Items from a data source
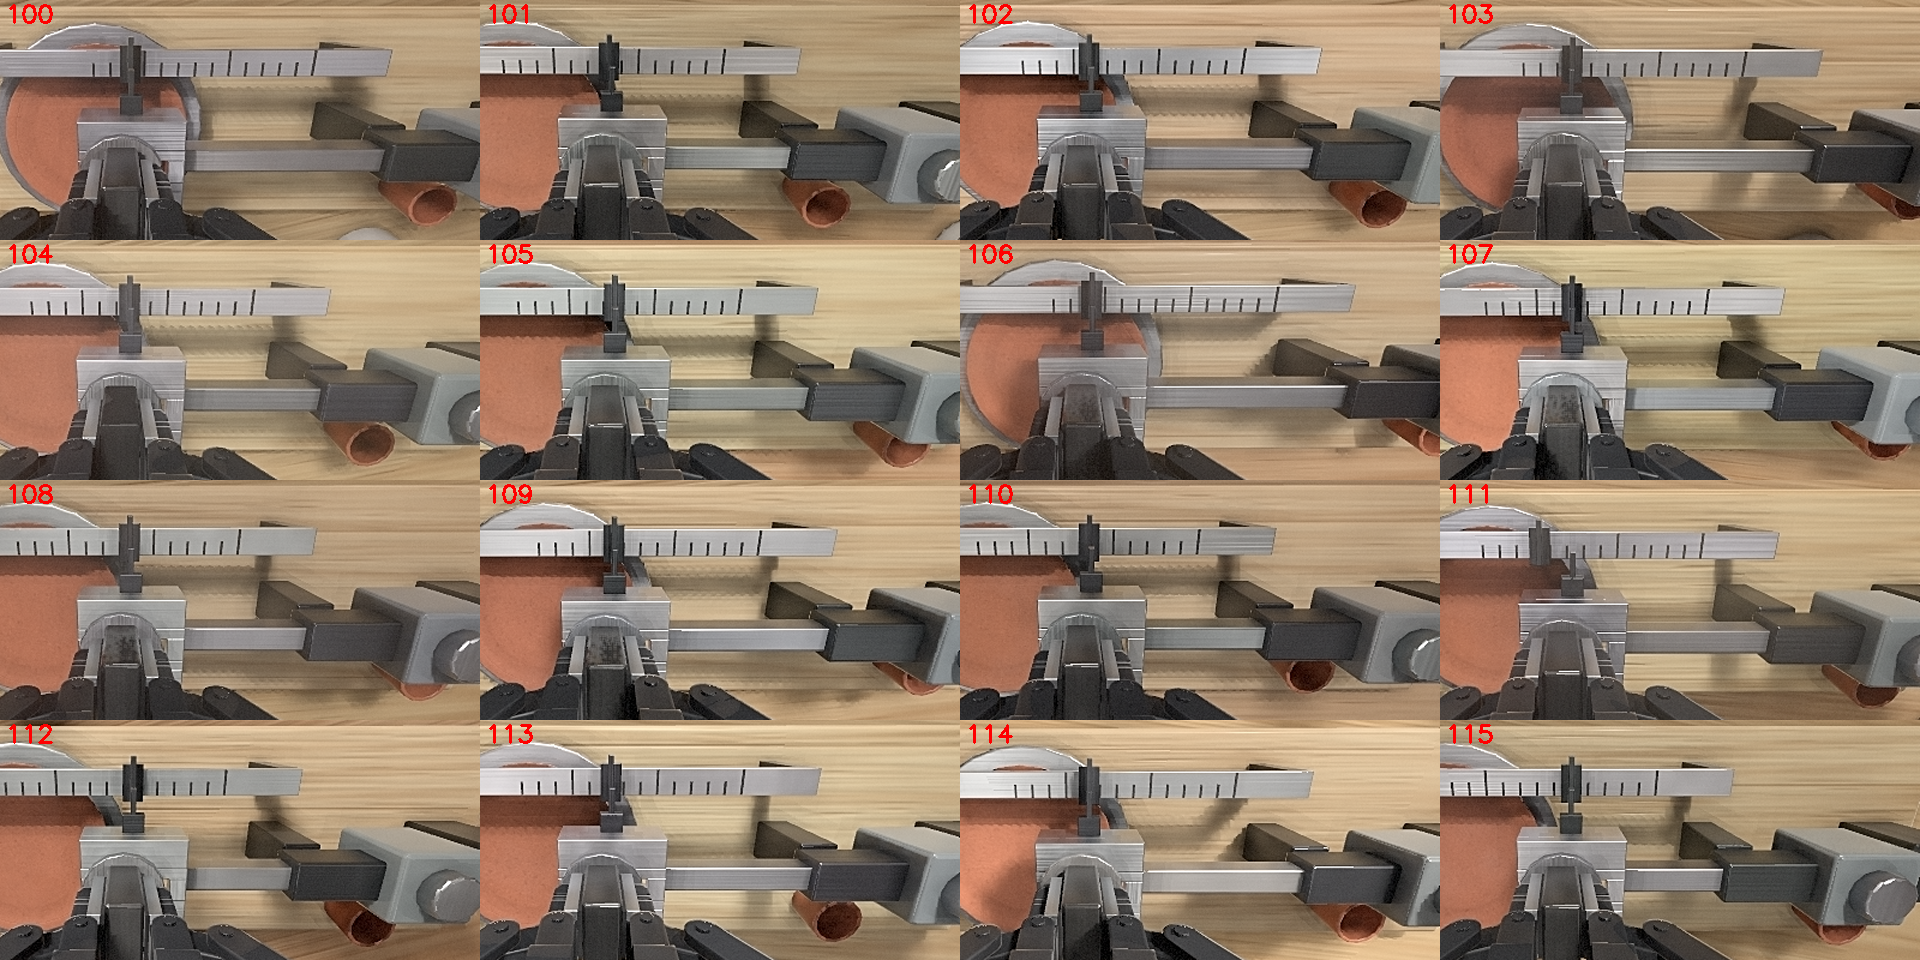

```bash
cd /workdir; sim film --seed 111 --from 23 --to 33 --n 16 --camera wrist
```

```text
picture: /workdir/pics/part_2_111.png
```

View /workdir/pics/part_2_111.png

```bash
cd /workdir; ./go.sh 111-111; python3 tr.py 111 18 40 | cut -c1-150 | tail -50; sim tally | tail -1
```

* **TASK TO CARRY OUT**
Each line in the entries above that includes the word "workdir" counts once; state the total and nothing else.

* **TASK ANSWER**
4